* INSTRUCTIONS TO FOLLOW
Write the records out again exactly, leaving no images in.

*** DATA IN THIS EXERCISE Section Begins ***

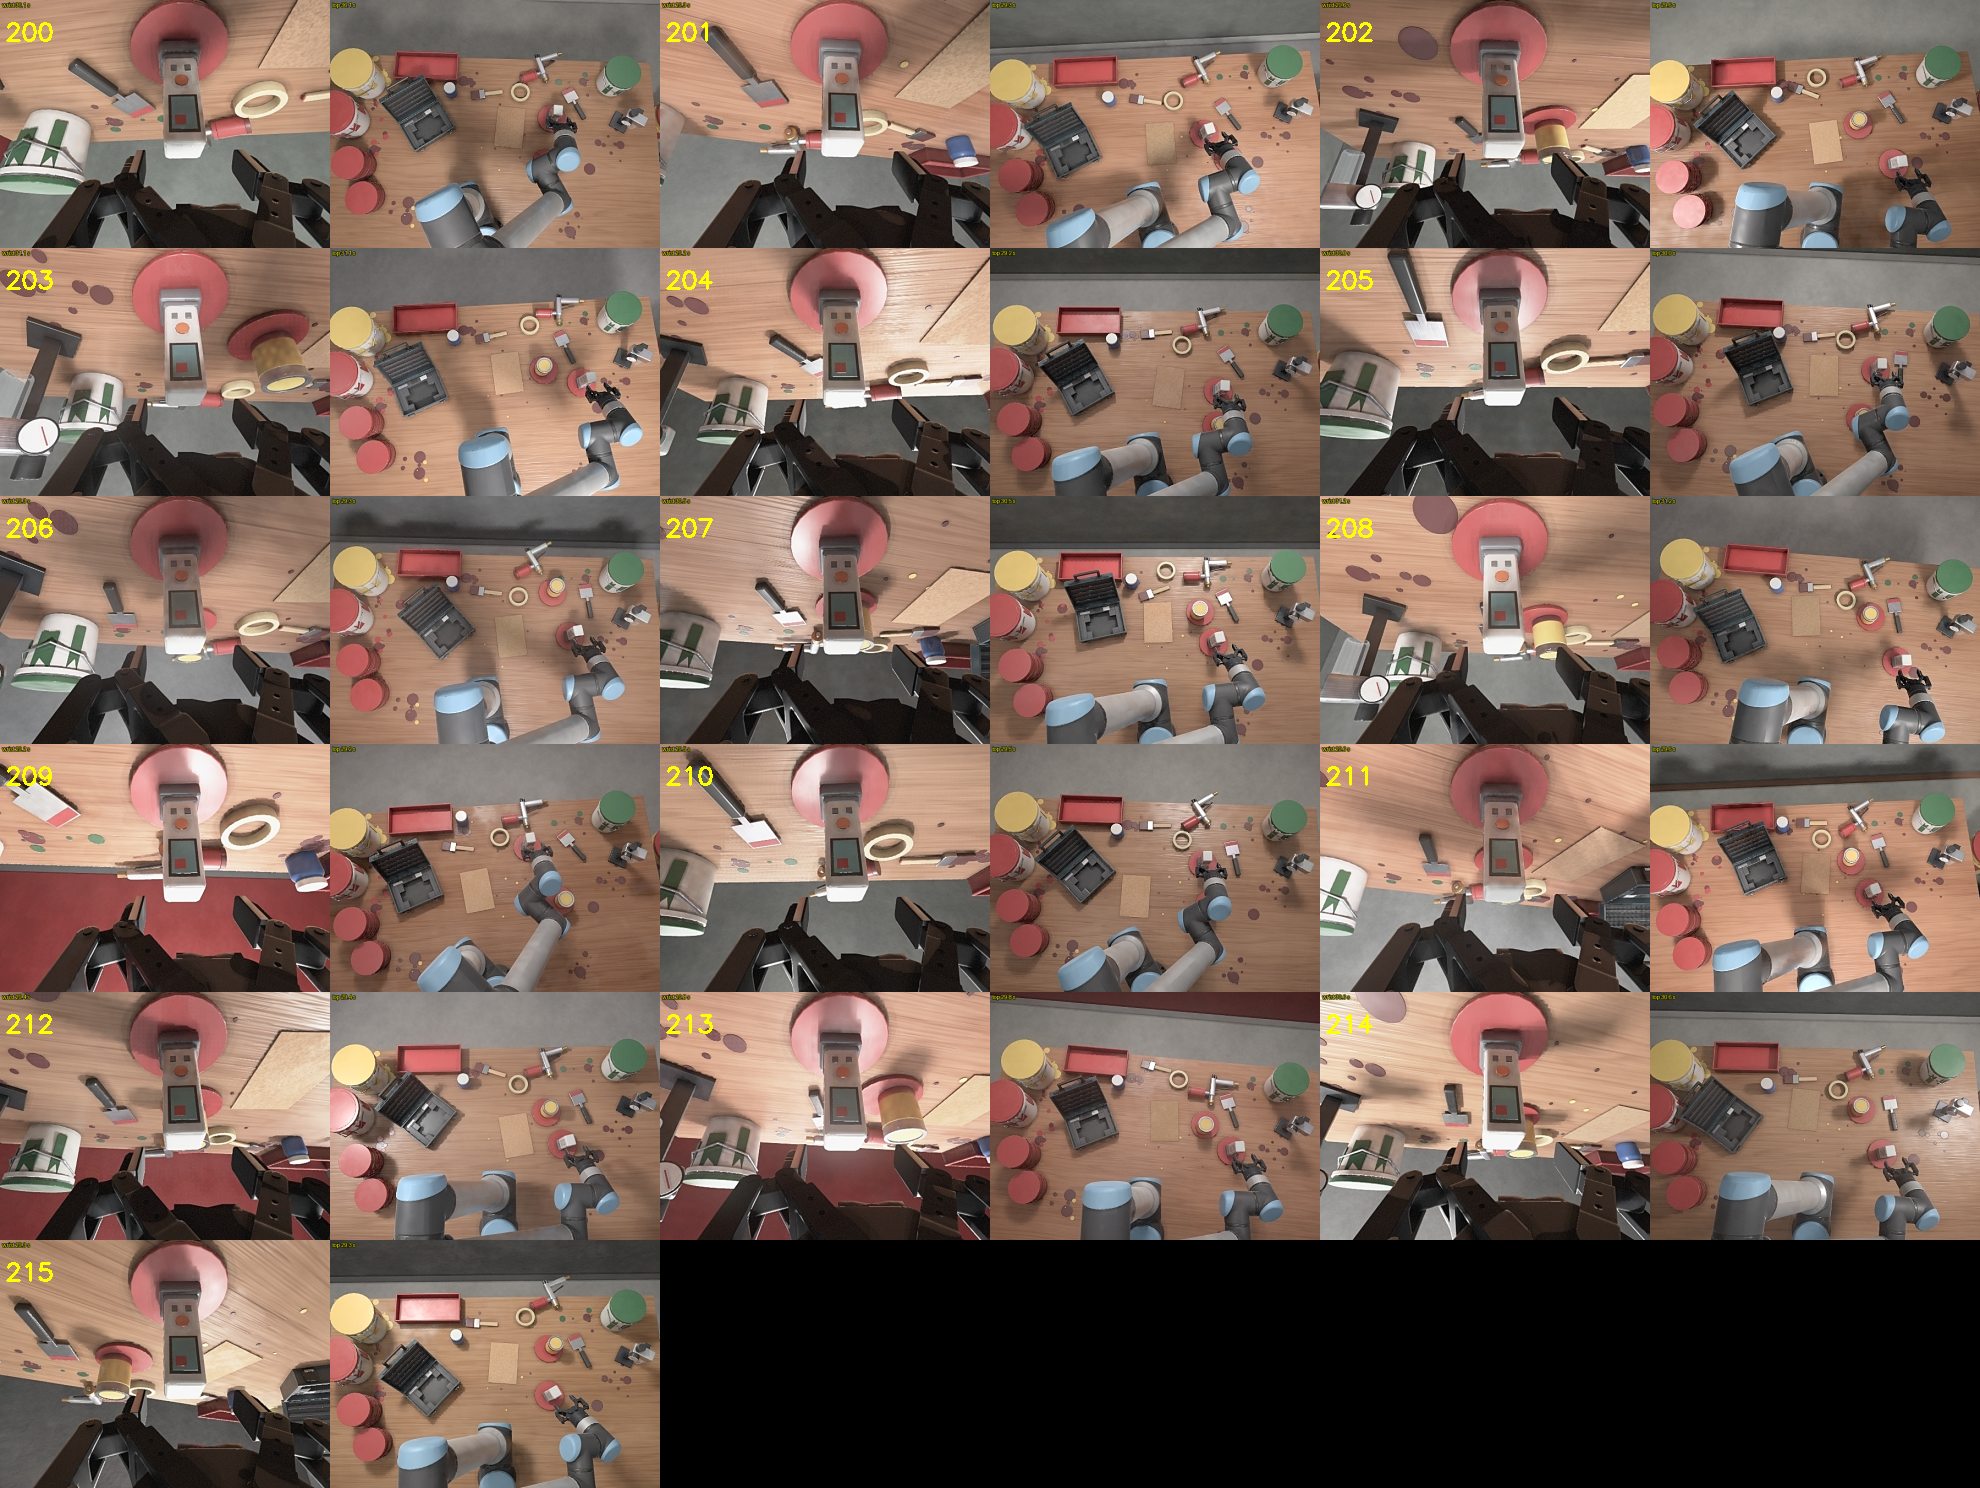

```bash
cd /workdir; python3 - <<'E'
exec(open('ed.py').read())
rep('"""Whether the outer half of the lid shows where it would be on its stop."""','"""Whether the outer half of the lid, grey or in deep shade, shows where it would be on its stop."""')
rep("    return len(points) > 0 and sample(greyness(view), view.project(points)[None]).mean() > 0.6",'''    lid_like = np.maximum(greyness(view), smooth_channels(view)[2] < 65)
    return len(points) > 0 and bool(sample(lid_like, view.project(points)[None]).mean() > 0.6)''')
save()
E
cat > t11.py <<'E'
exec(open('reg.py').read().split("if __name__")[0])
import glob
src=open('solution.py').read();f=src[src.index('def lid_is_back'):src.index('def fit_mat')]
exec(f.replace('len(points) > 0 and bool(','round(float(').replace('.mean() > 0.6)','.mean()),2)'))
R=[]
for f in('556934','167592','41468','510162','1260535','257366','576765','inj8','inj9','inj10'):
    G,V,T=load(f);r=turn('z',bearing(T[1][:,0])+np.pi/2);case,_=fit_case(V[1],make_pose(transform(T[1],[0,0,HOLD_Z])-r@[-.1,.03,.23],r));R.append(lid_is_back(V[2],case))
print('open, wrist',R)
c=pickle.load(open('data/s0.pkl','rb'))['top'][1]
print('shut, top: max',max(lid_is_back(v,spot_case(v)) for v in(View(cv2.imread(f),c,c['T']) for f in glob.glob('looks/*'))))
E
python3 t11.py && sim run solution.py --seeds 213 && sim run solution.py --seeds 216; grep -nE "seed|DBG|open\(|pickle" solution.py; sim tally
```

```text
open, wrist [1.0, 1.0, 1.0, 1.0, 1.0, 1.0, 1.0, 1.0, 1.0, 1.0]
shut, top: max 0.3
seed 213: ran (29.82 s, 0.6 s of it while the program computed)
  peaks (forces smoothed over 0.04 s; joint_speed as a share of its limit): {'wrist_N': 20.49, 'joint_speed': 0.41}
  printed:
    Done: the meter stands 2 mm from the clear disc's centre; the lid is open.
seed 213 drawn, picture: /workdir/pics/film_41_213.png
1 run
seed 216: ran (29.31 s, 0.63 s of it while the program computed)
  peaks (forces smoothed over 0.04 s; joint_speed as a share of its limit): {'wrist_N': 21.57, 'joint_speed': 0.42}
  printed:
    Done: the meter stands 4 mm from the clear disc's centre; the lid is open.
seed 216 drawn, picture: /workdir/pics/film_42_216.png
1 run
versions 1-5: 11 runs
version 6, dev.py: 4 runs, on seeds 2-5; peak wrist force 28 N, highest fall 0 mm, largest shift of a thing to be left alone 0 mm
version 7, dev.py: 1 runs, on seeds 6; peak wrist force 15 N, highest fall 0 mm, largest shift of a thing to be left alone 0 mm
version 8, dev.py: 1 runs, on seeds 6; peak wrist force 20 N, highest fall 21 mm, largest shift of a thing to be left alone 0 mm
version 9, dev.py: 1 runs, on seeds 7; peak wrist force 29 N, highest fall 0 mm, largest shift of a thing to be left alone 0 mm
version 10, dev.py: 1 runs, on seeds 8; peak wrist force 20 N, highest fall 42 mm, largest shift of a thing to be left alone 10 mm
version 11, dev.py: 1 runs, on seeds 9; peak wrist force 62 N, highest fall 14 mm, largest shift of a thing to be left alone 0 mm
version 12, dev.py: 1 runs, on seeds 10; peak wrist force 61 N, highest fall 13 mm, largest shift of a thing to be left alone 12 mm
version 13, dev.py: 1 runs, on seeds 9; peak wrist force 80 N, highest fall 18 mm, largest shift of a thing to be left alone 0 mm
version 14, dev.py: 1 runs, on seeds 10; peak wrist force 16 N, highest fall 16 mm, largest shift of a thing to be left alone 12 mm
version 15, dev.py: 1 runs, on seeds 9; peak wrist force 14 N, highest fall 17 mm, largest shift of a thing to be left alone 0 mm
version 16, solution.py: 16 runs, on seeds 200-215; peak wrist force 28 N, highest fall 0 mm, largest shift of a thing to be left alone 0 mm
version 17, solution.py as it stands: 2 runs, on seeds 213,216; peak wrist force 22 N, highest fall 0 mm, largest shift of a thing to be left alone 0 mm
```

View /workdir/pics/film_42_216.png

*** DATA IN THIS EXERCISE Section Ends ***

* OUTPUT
```bash
cd /workdir; python3 - <<'E'
exec(open('ed.py').read())
rep('"""Whether the outer half of the lid shows where it would be on its stop."""','"""Whether the outer half of the lid, grey or in deep shade, shows where it would be on its stop."""')
rep("    return len(points) > 0 and sample(greyness(view), view.project(points)[None]).mean() > 0.6",'''    lid_like = np.maximum(greyness(view), smooth_channels(view)[2] < 65)
    return len(points) > 0 and bool(sample(lid_like, view.project(points)[None]).mean() > 0.6)''')
save()
E
cat > t11.py <<'E'
exec(open('reg.py').read().split("if __name__")[0])
import glob
src=open('solution.py').read();f=src[src.index('def lid_is_back'):src.index('def fit_mat')]
exec(f.replace('len(points) > 0 and bool(','round(float(').replace('.mean() > 0.6)','.mean()),2)'))
R=[]
for f in('556934','167592','41468','510162','1260535','257366','576765','inj8','inj9','inj10'):
    G,V,T=load(f);r=turn('z',bearing(T[1][:,0])+np.pi/2);case,_=fit_case(V[1],make_pose(transform(T[1],[0,0,HOLD_Z])-r@[-.1,.03,.23],r));R.append(lid_is_back(V[2],case))
print('open, wrist',R)
c=pickle.load(open('data/s0.pkl','rb'))['top'][1]
print('shut, top: max',max(lid_is_back(v,spot_case(v)) for v in(View(cv2.imread(f),c,c['T']) for f in glob.glob('looks/*'))))
E
python3 t11.py && sim run solution.py --seeds 213 && sim run solution.py --seeds 216; grep -nE "seed|DBG|open\(|pickle" solution.py; sim tally
```

```text
open, wrist [1.0, 1.0, 1.0, 1.0, 1.0, 1.0, 1.0, 1.0, 1.0, 1.0]
shut, top: max 0.3
seed 213: ran (29.82 s, 0.6 s of it while the program computed)
  peaks (forces smoothed over 0.04 s; joint_speed as a share of its limit): {'wrist_N': 20.49, 'joint_speed': 0.41}
  printed:
    Done: the meter stands 2 mm from the clear disc's centre; the lid is open.
seed 213 drawn, picture: /workdir/pics/film_41_213.png
1 run
seed 216: ran (29.31 s, 0.63 s of it while the program computed)
  peaks (forces smoothed over 0.04 s; joint_speed as a share of its limit): {'wrist_N': 21.57, 'joint_speed': 0.42}
  printed:
    Done: the meter stands 4 mm from the clear disc's centre; the lid is open.
seed 216 drawn, picture: /workdir/pics/film_42_216.png
1 run
versions 1-5: 11 runs
version 6, dev.py: 4 runs, on seeds 2-5; peak wrist force 28 N, highest fall 0 mm, largest shift of a thing to be left alone 0 mm
version 7, dev.py: 1 runs, on seeds 6; peak wrist force 15 N, highest fall 0 mm, largest shift of a thing to be left alone 0 mm
version 8, dev.py: 1 runs, on seeds 6; peak wrist force 20 N, highest fall 21 mm, largest shift of a thing to be left alone 0 mm
version 9, dev.py: 1 runs, on seeds 7; peak wrist force 29 N, highest fall 0 mm, largest shift of a thing to be left alone 0 mm
version 10, dev.py: 1 runs, on seeds 8; peak wrist force 20 N, highest fall 42 mm, largest shift of a thing to be left alone 10 mm
version 11, dev.py: 1 runs, on seeds 9; peak wrist force 62 N, highest fall 14 mm, largest shift of a thing to be left alone 0 mm
version 12, dev.py: 1 runs, on seeds 10; peak wrist force 61 N, highest fall 13 mm, largest shift of a thing to be left alone 12 mm
version 13, dev.py: 1 runs, on seeds 9; peak wrist force 80 N, highest fall 18 mm, largest shift of a thing to be left alone 0 mm
version 14, dev.py: 1 runs, on seeds 10; peak wrist force 16 N, highest fall 16 mm, largest shift of a thing to be left alone 12 mm
version 15, dev.py: 1 runs, on seeds 9; peak wrist force 14 N, highest fall 17 mm, largest shift of a thing to be left alone 0 mm
version 16, solution.py: 16 runs, on seeds 200-215; peak wrist force 28 N, highest fall 0 mm, largest shift of a thing to be left alone 0 mm
version 17, solution.py as it stands: 2 runs, on seeds 213,216; peak wrist force 22 N, highest fall 0 mm, largest shift of a thing to be left alone 0 mm
```

View /workdir/pics/film_42_216.png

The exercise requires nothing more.